Beauty market

How to Start a Beauty Business, According to a Financial Planner

Entrepreneurship is rooted in sacrifice and requires immeasurable commitment, but the financial rewards are worth it. According to Federal Reserve Board data, in 2019 the median family net worth was $122,000; for self-employed families, it was $380,000. This difference was at the heart of 35-year-old Pittsburgh resident Andrea M. Robinson’s mind when she set out to create Forever Drea Marie, a luxury botanical skincare line. Robinson plans to launch her beauty brand in the second quarter of 2022, but wants to make sure she makes smart financial decisions. Here, Brittney Castro, Certified Financial Planner for Mint, an online budgeting tool, shares the financial strategy that will propel Robinson’s business to short- and long-term success.

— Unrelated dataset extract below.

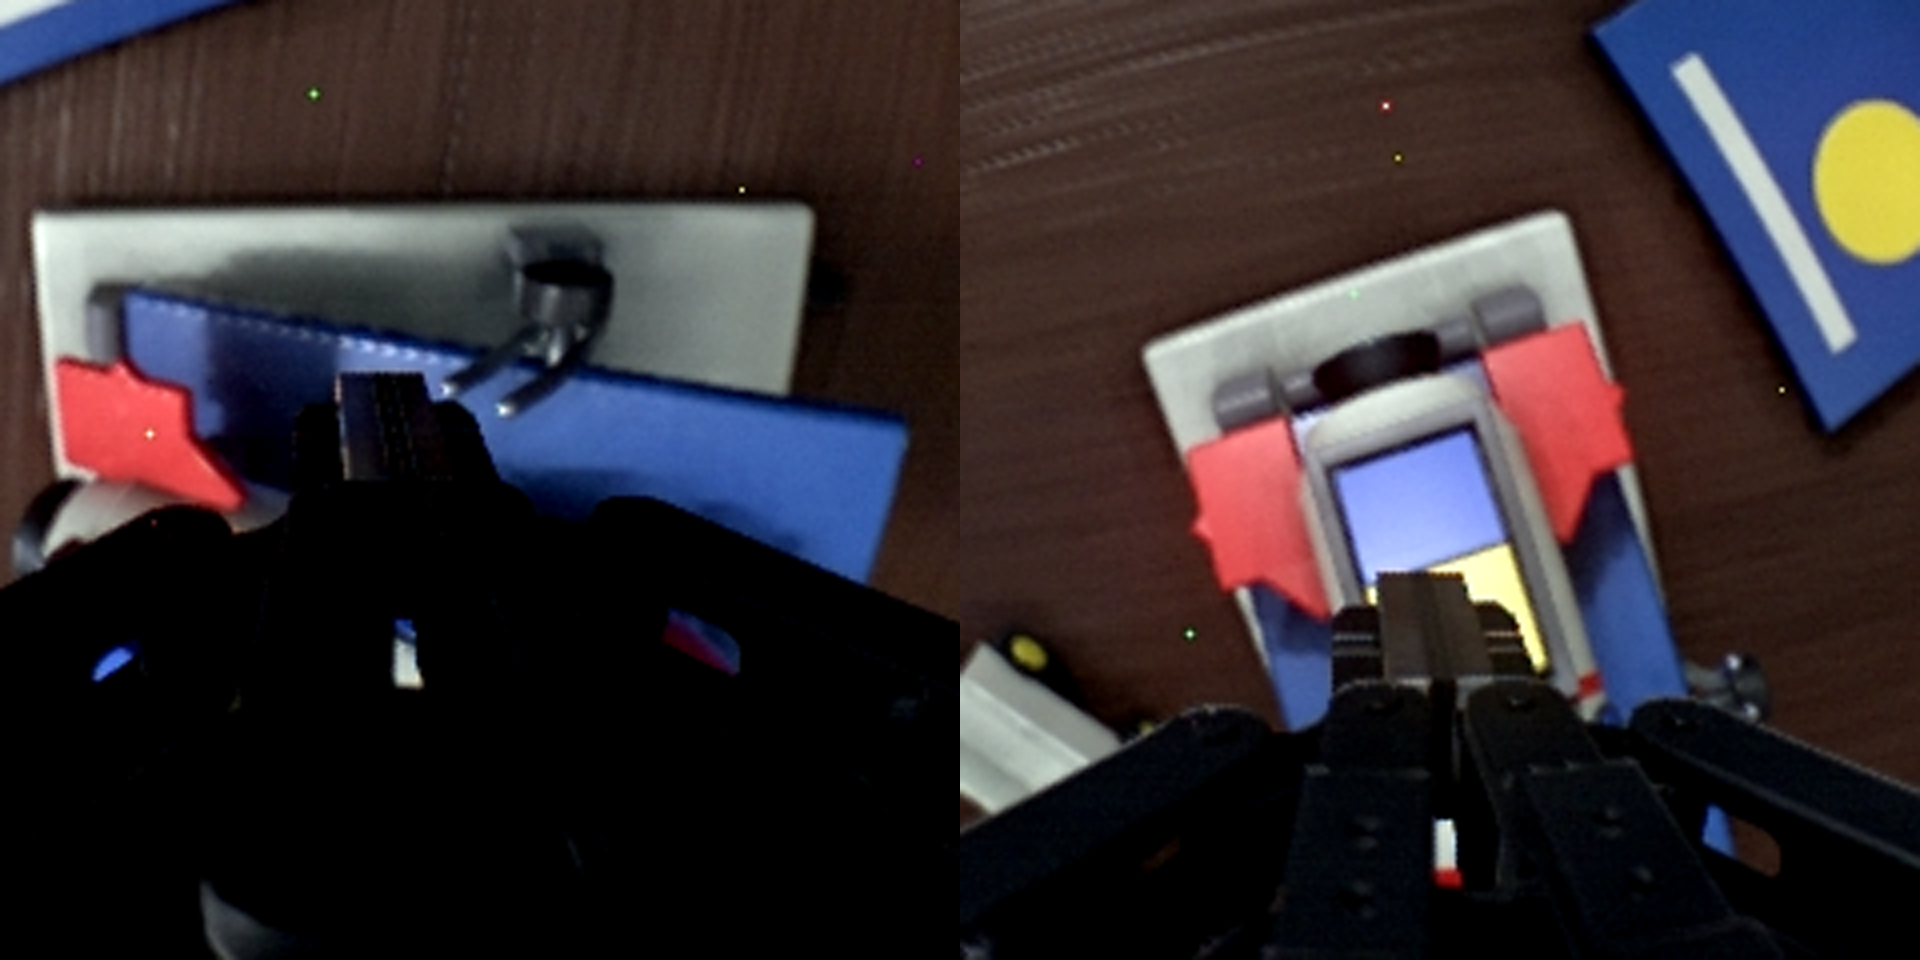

Andrea’s financial statistics

Estimated annual pre-tax income: $25,000.
Monthly expenses:
$900, including product and marketing costs, plus office space.
Estimated Total Net Worth: $25,000.
Debt: $20,000, including website creation, inventory and photos.
Savings: $20,000.
Financial objectives for the company: Double income in the first year, with the hope of generating enough capital to expand into the makeup category.

Decide how you will fund your business

Andrea should first research the beauty market, figure out how much money she needs to start the business – that’s what we call capital. All financial sources (traditional bank loan, angel investors, venture capitalist) have their pros and cons. For example, traditional loans are attractive because you can remain the sole owner of your business, but you usually need to show financial statements and have a good credit score to qualify. Meanwhile, angel investors and venture capitalists are asking you to hold pitch meetings to get people interested in your business idea.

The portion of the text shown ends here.